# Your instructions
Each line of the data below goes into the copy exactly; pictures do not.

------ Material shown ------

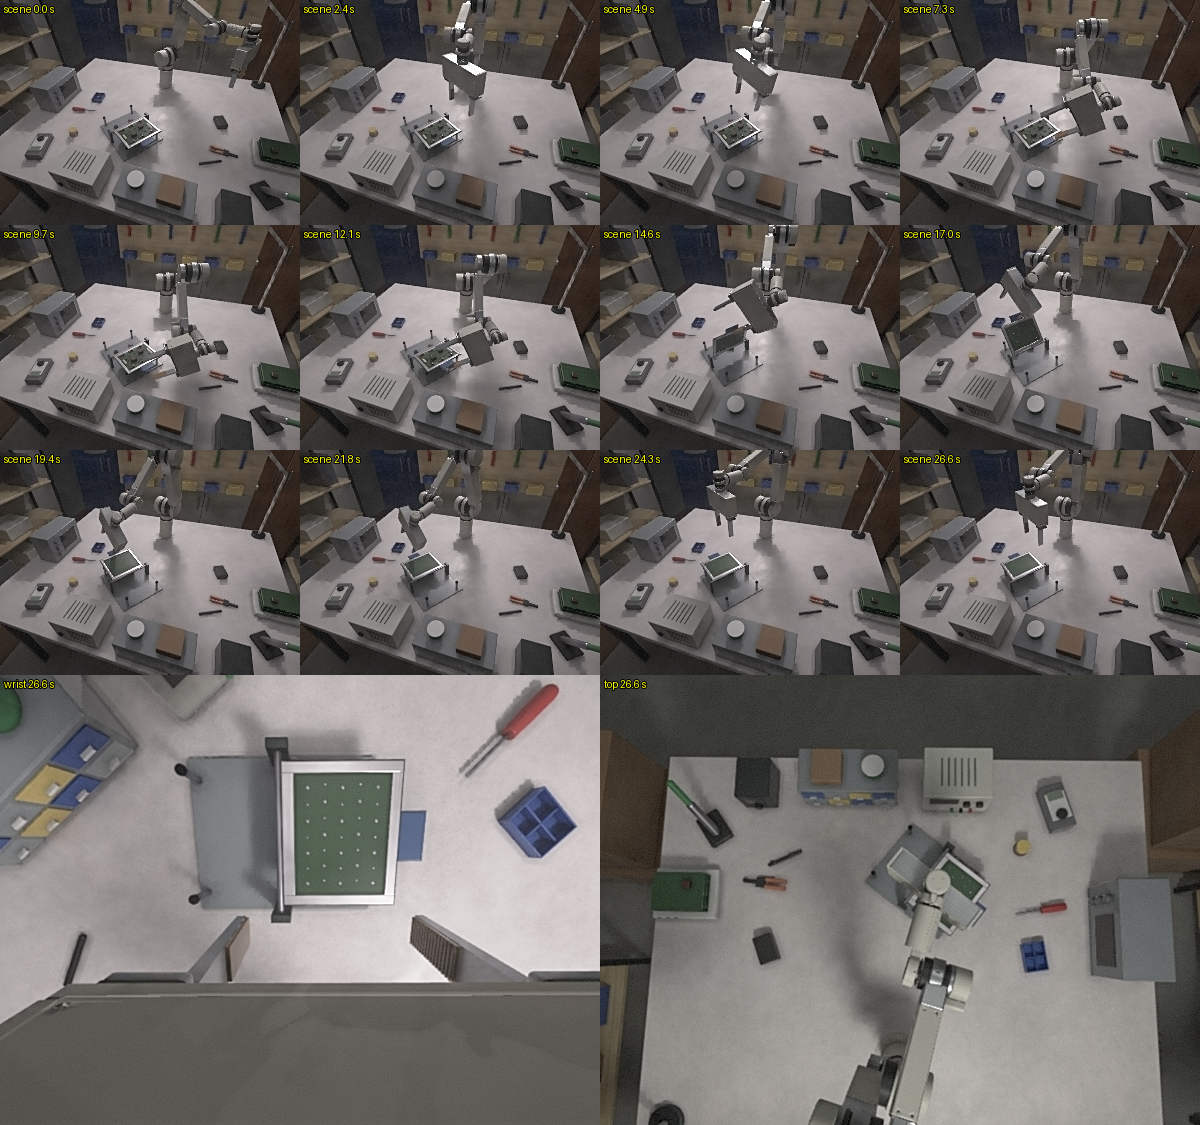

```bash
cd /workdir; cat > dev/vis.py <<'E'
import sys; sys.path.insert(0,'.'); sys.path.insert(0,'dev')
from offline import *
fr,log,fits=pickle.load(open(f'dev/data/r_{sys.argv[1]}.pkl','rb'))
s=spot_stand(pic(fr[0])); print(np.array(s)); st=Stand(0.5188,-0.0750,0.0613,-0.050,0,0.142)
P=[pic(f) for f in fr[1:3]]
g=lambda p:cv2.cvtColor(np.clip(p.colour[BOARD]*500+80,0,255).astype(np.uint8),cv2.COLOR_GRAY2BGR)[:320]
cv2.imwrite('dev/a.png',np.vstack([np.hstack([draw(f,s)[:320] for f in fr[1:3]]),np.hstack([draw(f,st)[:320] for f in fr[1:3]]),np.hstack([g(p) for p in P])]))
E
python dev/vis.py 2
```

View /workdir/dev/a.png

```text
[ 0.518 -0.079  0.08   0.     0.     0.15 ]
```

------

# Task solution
```bash
cd /workdir; cat > dev/vis.py <<'E'
import sys; sys.path.insert(0,'.'); sys.path.insert(0,'dev')
from offline import *
fr,log,fits=pickle.load(open(f'dev/data/r_{sys.argv[1]}.pkl','rb'))
s=spot_stand(pic(fr[0])); print(np.array(s)); st=Stand(0.5188,-0.0750,0.0613,-0.050,0,0.142)
P=[pic(f) for f in fr[1:3]]
g=lambda p:cv2.cvtColor(np.clip(p.colour[BOARD]*500+80,0,255).astype(np.uint8),cv2.COLOR_GRAY2BGR)[:320]
cv2.imwrite('dev/a.png',np.vstack([np.hstack([draw(f,s)[:320] for f in fr[1:3]]),np.hstack([draw(f,st)[:320] for f in fr[1:3]]),np.hstack([g(p) for p in P])]))
E
python dev/vis.py 2
```

View /workdir/dev/a.png

```text
[ 0.518 -0.079  0.08   0.     0.     0.15 ]
```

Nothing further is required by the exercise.